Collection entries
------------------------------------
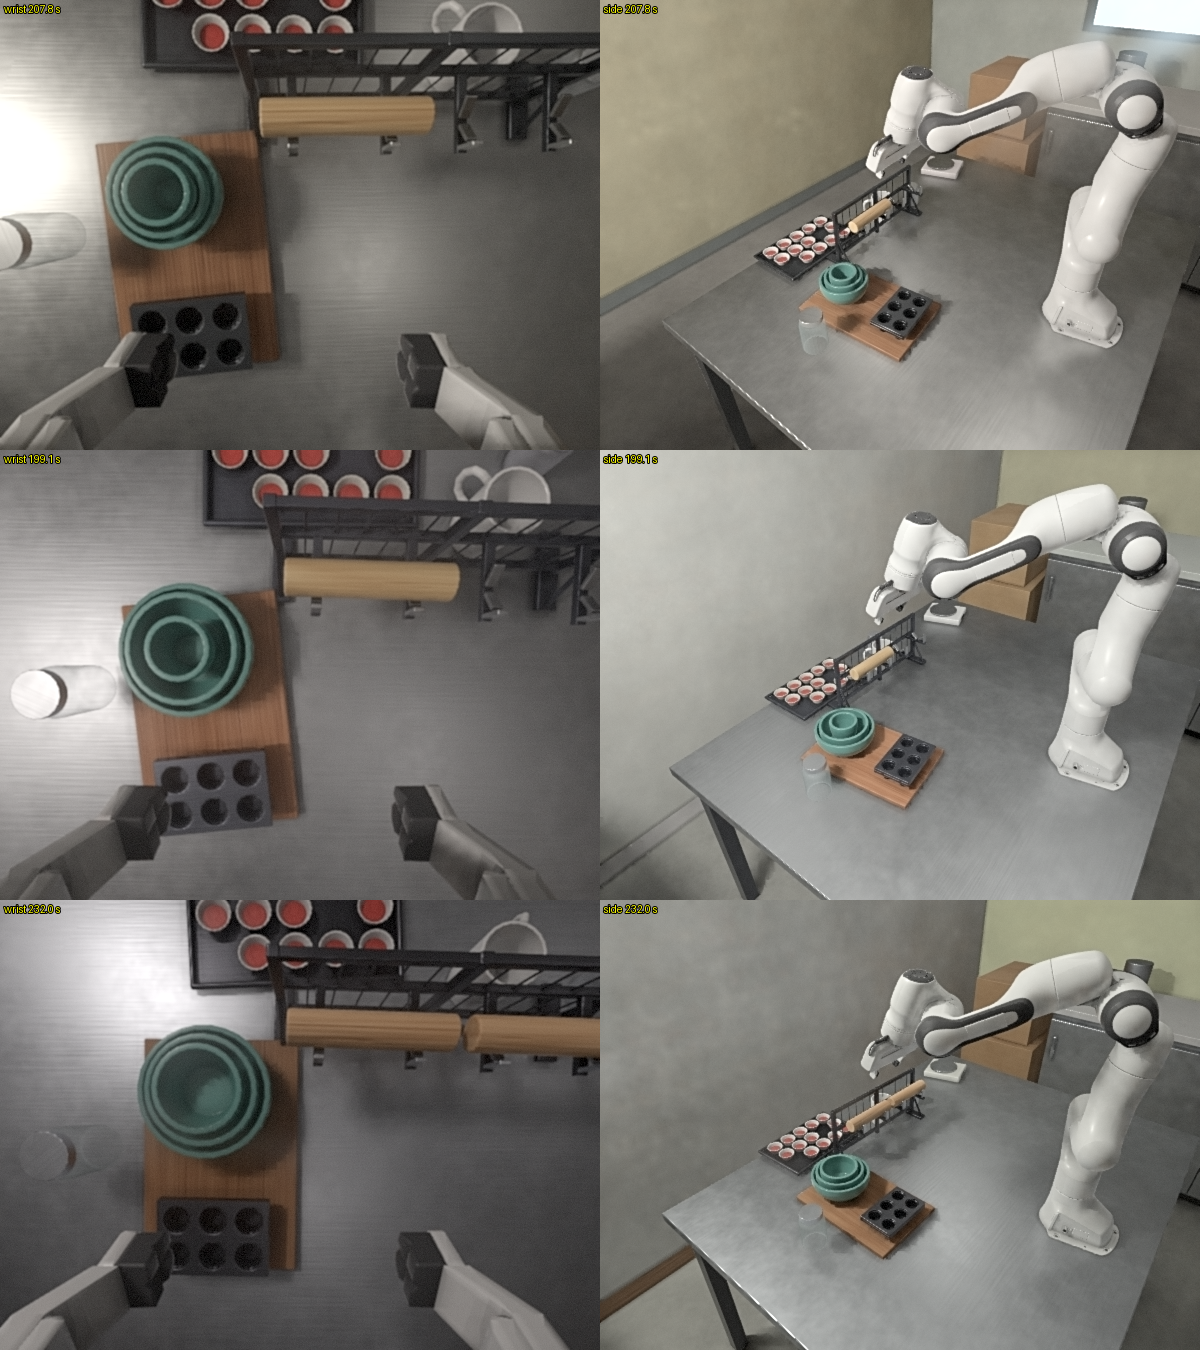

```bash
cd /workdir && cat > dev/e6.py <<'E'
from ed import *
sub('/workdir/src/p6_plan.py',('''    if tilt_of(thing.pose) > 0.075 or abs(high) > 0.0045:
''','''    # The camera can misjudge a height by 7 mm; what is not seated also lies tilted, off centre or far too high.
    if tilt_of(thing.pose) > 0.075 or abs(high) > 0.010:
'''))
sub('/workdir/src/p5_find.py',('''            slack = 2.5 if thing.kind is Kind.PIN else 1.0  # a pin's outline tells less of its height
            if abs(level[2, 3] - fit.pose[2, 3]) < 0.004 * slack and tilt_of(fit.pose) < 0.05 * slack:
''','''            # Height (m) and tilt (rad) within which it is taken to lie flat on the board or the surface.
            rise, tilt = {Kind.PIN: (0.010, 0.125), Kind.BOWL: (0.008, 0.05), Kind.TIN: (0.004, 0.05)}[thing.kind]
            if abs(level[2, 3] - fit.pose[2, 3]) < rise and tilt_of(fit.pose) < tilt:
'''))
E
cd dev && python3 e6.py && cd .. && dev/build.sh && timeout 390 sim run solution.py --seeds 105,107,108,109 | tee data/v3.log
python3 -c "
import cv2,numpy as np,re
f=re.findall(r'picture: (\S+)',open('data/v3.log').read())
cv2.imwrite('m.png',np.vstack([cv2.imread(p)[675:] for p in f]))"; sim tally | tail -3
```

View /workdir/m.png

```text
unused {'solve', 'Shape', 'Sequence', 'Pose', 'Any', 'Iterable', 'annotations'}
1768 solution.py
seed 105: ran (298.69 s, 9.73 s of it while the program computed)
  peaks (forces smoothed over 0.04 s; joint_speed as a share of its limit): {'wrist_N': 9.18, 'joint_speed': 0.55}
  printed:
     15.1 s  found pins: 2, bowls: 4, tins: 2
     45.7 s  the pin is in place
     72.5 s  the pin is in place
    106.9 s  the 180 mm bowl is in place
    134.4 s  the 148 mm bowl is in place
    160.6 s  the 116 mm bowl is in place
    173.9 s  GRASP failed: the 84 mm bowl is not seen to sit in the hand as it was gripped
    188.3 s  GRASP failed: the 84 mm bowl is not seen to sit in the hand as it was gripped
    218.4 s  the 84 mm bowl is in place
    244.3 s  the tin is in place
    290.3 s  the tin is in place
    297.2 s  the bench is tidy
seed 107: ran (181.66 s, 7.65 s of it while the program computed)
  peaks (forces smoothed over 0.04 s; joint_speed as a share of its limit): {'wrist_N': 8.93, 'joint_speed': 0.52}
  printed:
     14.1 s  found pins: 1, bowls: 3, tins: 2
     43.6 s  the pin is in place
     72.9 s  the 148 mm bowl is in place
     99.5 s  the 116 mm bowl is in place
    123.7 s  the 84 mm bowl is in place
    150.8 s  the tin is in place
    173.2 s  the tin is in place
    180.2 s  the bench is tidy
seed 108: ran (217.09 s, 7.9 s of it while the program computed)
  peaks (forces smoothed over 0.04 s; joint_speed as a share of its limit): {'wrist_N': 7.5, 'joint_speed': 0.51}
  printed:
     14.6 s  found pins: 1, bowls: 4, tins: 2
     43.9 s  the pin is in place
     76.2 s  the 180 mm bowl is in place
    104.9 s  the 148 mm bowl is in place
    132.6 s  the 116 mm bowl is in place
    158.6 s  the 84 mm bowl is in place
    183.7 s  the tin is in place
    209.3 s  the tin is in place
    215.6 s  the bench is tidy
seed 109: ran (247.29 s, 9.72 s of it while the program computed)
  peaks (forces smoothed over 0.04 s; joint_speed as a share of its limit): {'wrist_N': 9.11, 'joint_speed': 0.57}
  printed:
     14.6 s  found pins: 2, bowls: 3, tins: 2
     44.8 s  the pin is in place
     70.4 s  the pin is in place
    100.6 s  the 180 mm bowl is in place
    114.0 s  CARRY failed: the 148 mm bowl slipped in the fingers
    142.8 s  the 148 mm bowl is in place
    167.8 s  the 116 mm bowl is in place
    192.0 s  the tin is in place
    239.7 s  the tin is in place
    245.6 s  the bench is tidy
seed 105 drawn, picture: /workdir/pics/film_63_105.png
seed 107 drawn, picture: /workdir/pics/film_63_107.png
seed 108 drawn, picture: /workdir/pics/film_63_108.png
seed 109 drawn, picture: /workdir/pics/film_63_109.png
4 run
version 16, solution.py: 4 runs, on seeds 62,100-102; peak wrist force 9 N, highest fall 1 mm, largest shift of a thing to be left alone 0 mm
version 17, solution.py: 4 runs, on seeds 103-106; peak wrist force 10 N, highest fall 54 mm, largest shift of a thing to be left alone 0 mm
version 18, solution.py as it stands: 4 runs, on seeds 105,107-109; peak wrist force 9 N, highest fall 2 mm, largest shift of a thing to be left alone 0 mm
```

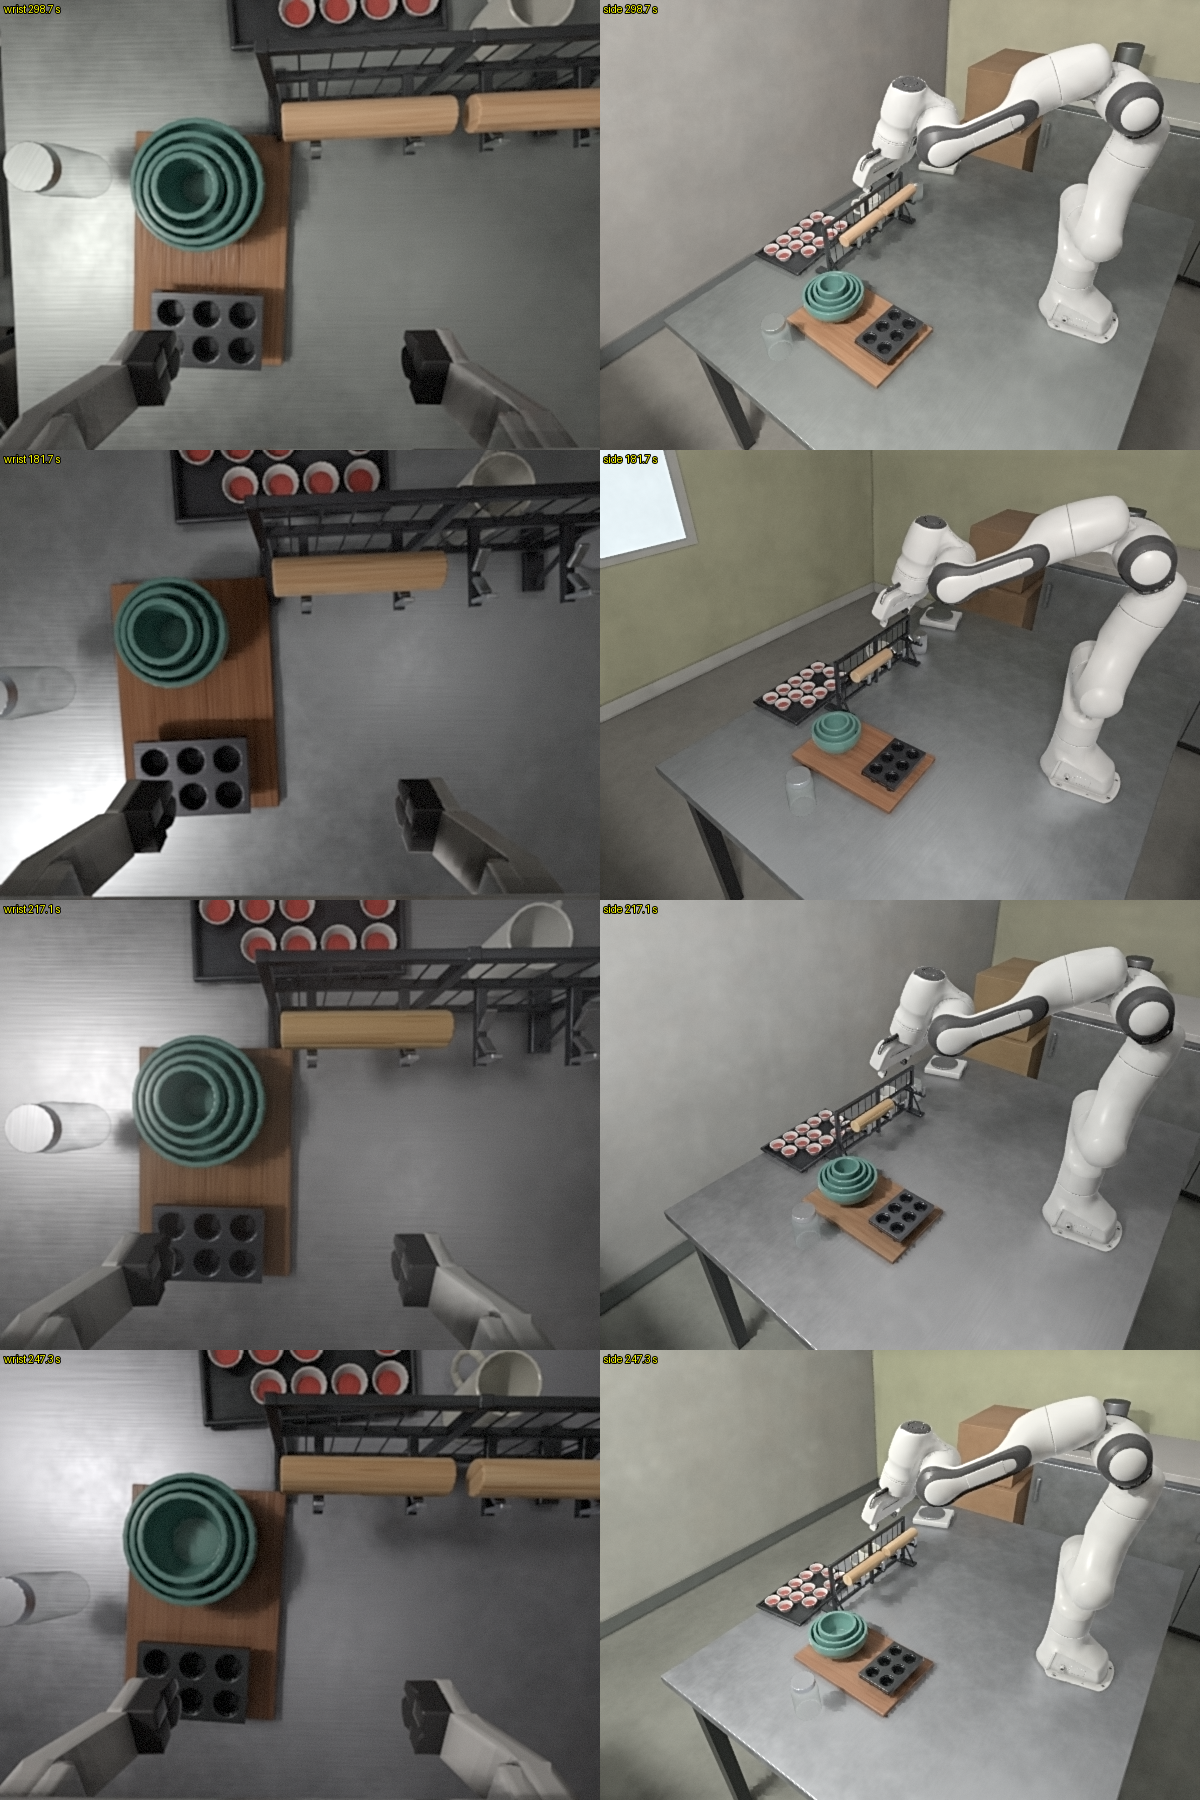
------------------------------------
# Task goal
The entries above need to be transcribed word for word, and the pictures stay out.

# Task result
```bash
cd /workdir && cat > dev/e6.py <<'E'
from ed import *
sub('/workdir/src/p6_plan.py',('''    if tilt_of(thing.pose) > 0.075 or abs(high) > 0.0045:
''','''    # The camera can misjudge a height by 7 mm; what is not seated also lies tilted, off centre or far too high.
    if tilt_of(thing.pose) > 0.075 or abs(high) > 0.010:
'''))
sub('/workdir/src/p5_find.py',('''            slack = 2.5 if thing.kind is Kind.PIN else 1.0  # a pin's outline tells less of its height
            if abs(level[2, 3] - fit.pose[2, 3]) < 0.004 * slack and tilt_of(fit.pose) < 0.05 * slack:
''','''            # Height (m) and tilt (rad) within which it is taken to lie flat on the board or the surface.
            rise, tilt = {Kind.PIN: (0.010, 0.125), Kind.BOWL: (0.008, 0.05), Kind.TIN: (0.004, 0.05)}[thing.kind]
            if abs(level[2, 3] - fit.pose[2, 3]) < rise and tilt_of(fit.pose) < tilt:
'''))
E
cd dev && python3 e6.py && cd .. && dev/build.sh && timeout 390 sim run solution.py --seeds 105,107,108,109 | tee data/v3.log
python3 -c "
import cv2,numpy as np,re
f=re.findall(r'picture: (\S+)',open('data/v3.log').read())
cv2.imwrite('m.png',np.vstack([cv2.imread(p)[675:] for p in f]))"; sim tally | tail -3
```

View /workdir/m.png

```text
unused {'solve', 'Shape', 'Sequence', 'Pose', 'Any', 'Iterable', 'annotations'}
1768 solution.py
seed 105: ran (298.69 s, 9.73 s of it while the program computed)
  peaks (forces smoothed over 0.04 s; joint_speed as a share of its limit): {'wrist_N': 9.18, 'joint_speed': 0.55}
  printed:
     15.1 s  found pins: 2, bowls: 4, tins: 2
     45.7 s  the pin is in place
     72.5 s  the pin is in place
    106.9 s  the 180 mm bowl is in place
    134.4 s  the 148 mm bowl is in place
    160.6 s  the 116 mm bowl is in place
    173.9 s  GRASP failed: the 84 mm bowl is not seen to sit in the hand as it was gripped
    188.3 s  GRASP failed: the 84 mm bowl is not seen to sit in the hand as it was gripped
    218.4 s  the 84 mm bowl is in place
    244.3 s  the tin is in place
    290.3 s  the tin is in place
    297.2 s  the bench is tidy
seed 107: ran (181.66 s, 7.65 s of it while the program computed)
  peaks (forces smoothed over 0.04 s; joint_speed as a share of its limit): {'wrist_N': 8.93, 'joint_speed': 0.52}
  printed:
     14.1 s  found pins: 1, bowls: 3, tins: 2
     43.6 s  the pin is in place
     72.9 s  the 148 mm bowl is in place
     99.5 s  the 116 mm bowl is in place
    123.7 s  the 84 mm bowl is in place
    150.8 s  the tin is in place
    173.2 s  the tin is in place
    180.2 s  the bench is tidy
seed 108: ran (217.09 s, 7.9 s of it while the program computed)
  peaks (forces smoothed over 0.04 s; joint_speed as a share of its limit): {'wrist_N': 7.5, 'joint_speed': 0.51}
  printed:
     14.6 s  found pins: 1, bowls: 4, tins: 2
     43.9 s  the pin is in place
     76.2 s  the 180 mm bowl is in place
    104.9 s  the 148 mm bowl is in place
    132.6 s  the 116 mm bowl is in place
    158.6 s  the 84 mm bowl is in place
    183.7 s  the tin is in place
    209.3 s  the tin is in place
    215.6 s  the bench is tidy
seed 109: ran (247.29 s, 9.72 s of it while the program computed)
  peaks (forces smoothed over 0.04 s; joint_speed as a share of its limit): {'wrist_N': 9.11, 'joint_speed': 0.57}
  printed:
     14.6 s  found pins: 2, bowls: 3, tins: 2
     44.8 s  the pin is in place
     70.4 s  the pin is in place
    100.6 s  the 180 mm bowl is in place
    114.0 s  CARRY failed: the 148 mm bowl slipped in the fingers
    142.8 s  the 148 mm bowl is in place
    167.8 s  the 116 mm bowl is in place
    192.0 s  the tin is in place
    239.7 s  the tin is in place
    245.6 s  the bench is tidy
seed 105 drawn, picture: /workdir/pics/film_63_105.png
seed 107 drawn, picture: /workdir/pics/film_63_107.png
seed 108 drawn, picture: /workdir/pics/film_63_108.png
seed 109 drawn, picture: /workdir/pics/film_63_109.png
4 run
version 16, solution.py: 4 runs, on seeds 62,100-102; peak wrist force 9 N, highest fall 1 mm, largest shift of a thing to be left alone 0 mm
version 17, solution.py: 4 runs, on seeds 103-106; peak wrist force 10 N, highest fall 54 mm, largest shift of a thing to be left alone 0 mm
version 18, solution.py as it stands: 4 runs, on seeds 105,107-109; peak wrist force 9 N, highest fall 2 mm, largest shift of a thing to be left alone 0 mm
```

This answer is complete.